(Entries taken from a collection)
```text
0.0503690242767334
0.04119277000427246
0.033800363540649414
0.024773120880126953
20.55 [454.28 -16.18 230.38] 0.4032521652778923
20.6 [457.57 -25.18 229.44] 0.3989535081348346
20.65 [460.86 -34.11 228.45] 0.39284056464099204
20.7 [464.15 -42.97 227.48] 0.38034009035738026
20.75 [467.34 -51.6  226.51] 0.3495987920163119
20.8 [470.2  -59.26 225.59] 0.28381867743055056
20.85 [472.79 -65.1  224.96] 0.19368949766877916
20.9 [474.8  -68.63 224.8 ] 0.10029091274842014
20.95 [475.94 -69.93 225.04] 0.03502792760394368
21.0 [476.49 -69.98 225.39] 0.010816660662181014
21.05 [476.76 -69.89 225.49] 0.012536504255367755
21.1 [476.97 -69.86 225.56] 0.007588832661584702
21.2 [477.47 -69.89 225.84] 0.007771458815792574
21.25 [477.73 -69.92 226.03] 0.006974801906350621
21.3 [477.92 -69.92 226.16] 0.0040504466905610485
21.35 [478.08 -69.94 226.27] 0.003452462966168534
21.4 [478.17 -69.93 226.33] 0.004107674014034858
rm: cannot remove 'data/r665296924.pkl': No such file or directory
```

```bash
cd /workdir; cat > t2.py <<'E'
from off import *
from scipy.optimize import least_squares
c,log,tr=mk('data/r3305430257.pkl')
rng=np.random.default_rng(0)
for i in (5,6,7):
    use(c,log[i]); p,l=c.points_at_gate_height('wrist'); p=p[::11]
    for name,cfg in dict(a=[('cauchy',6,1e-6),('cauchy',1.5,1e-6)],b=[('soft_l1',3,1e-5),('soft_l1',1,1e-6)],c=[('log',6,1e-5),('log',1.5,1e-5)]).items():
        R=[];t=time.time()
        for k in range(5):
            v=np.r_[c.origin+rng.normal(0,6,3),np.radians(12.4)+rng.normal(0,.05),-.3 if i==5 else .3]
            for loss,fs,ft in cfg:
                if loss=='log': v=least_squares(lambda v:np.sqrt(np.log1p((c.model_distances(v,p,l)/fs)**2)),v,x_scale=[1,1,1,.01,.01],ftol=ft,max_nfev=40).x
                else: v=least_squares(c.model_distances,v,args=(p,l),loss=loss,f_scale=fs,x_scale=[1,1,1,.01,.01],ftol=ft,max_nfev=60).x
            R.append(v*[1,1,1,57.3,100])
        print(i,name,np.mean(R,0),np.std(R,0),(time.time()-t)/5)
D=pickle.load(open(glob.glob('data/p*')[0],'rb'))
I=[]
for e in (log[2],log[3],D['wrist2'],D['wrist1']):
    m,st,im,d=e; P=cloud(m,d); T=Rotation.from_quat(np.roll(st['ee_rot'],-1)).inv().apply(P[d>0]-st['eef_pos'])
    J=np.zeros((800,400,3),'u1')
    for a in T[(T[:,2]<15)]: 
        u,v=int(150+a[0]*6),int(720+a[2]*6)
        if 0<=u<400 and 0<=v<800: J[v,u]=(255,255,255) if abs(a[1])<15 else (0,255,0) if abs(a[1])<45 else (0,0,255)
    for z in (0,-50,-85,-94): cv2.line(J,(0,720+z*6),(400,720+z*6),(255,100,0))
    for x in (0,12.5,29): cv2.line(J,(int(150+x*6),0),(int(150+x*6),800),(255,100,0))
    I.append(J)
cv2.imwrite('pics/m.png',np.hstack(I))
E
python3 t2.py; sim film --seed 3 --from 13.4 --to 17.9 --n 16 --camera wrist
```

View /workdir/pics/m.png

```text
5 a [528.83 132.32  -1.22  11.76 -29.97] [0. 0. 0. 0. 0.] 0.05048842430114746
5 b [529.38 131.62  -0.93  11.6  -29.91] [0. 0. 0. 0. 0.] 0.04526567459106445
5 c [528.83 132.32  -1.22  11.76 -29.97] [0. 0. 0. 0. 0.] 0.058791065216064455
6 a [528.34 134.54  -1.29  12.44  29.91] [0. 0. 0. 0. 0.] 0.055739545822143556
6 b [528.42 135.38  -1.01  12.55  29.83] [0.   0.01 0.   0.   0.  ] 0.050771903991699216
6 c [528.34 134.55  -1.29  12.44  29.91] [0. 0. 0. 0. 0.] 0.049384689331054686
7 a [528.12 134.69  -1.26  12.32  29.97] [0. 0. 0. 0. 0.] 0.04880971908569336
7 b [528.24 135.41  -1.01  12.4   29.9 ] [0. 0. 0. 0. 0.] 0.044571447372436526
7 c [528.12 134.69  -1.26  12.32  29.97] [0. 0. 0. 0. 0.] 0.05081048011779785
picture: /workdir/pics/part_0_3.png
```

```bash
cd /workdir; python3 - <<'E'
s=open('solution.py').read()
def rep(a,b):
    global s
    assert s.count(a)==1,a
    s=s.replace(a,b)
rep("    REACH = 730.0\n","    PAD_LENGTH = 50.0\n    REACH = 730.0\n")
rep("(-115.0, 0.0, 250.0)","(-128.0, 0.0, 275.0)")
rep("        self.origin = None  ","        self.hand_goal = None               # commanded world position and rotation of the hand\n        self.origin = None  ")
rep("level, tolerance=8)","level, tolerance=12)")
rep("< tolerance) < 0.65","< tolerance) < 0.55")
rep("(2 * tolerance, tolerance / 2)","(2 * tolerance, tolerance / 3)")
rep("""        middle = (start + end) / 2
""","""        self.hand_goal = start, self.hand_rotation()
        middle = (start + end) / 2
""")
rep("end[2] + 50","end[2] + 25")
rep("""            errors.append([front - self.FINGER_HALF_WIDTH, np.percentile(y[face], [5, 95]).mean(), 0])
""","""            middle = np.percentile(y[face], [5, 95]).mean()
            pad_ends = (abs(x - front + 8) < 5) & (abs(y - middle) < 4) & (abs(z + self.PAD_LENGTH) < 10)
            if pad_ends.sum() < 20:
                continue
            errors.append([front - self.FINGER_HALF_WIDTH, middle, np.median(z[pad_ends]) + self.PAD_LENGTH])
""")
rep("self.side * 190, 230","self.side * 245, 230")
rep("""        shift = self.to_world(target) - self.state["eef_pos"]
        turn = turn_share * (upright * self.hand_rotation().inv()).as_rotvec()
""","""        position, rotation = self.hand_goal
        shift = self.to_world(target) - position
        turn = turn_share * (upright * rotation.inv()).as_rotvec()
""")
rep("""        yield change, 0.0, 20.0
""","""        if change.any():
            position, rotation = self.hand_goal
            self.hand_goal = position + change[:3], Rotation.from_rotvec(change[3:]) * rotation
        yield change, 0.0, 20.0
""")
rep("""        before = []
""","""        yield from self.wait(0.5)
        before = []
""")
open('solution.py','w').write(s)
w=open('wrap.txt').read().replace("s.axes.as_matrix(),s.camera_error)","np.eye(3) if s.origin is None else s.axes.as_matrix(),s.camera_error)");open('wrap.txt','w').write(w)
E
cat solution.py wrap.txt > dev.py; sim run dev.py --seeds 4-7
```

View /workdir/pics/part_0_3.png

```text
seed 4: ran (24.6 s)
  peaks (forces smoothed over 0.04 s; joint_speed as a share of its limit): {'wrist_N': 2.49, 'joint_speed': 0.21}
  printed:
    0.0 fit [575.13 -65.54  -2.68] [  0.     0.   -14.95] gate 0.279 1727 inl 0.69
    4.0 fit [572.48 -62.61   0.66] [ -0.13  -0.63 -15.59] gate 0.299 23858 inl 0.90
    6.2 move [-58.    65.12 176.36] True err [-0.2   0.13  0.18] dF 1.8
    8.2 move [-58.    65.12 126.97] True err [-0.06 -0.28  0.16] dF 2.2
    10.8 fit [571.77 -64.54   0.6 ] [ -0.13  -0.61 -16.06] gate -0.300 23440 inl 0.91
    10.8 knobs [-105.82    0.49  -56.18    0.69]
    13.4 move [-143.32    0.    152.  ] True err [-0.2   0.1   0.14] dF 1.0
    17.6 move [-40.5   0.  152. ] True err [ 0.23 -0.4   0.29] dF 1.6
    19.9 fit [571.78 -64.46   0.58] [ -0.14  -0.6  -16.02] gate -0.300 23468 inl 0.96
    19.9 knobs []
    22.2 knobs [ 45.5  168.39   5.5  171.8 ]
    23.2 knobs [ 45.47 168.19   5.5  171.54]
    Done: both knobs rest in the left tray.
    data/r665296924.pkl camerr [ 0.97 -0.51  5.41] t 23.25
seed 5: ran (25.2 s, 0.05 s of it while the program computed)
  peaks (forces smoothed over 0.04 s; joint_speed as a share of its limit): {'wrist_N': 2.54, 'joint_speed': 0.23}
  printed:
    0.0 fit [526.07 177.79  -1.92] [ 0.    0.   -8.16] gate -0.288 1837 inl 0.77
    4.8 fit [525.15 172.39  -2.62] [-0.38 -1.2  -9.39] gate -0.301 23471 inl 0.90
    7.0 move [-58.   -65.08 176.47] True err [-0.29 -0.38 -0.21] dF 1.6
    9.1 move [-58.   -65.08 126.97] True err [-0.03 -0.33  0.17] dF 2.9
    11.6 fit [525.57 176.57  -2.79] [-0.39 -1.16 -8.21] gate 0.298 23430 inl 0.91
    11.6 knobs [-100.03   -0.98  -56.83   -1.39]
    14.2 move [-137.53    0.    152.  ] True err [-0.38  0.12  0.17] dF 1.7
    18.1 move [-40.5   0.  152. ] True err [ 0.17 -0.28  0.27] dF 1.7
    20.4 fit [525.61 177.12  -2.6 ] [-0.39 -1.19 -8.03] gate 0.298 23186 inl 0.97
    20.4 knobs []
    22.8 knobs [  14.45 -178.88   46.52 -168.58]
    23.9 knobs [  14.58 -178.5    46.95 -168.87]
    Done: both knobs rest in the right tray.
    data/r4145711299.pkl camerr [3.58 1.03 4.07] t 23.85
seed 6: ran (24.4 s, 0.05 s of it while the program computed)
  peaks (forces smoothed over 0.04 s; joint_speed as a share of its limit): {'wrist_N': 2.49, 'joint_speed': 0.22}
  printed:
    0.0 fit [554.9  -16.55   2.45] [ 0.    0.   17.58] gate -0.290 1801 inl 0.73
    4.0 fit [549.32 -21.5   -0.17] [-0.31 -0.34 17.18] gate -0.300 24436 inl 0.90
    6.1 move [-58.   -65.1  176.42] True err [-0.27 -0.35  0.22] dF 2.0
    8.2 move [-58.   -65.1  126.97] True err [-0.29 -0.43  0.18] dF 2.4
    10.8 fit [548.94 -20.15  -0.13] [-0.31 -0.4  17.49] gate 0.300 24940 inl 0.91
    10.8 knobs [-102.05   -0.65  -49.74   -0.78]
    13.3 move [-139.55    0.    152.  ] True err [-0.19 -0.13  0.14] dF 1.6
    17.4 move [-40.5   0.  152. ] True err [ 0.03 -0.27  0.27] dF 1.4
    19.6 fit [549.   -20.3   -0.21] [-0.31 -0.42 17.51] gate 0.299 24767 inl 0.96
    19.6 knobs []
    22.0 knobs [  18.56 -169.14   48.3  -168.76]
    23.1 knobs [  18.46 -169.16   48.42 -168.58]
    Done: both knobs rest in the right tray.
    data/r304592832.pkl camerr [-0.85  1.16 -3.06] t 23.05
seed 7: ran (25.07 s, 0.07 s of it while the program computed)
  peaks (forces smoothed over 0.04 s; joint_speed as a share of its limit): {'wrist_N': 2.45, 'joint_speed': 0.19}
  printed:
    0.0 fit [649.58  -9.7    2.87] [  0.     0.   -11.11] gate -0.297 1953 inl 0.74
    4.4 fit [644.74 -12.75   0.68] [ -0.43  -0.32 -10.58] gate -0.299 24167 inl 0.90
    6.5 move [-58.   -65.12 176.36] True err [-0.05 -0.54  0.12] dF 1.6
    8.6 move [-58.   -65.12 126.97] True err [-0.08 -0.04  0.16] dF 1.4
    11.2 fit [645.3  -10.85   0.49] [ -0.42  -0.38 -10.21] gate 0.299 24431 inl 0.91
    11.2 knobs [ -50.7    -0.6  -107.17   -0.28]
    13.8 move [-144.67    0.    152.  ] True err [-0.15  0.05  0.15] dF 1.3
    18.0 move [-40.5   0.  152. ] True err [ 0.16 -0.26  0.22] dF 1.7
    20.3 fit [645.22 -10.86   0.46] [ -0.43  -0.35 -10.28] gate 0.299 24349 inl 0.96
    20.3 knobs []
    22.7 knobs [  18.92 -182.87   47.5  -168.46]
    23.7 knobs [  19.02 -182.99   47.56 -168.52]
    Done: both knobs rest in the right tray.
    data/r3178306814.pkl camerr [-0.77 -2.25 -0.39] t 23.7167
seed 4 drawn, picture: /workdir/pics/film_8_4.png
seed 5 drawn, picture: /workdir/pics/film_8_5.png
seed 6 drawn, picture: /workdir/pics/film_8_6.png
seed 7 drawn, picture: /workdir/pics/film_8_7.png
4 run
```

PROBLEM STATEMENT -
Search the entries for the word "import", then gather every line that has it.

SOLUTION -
from off import *
from scipy.optimize import least_squares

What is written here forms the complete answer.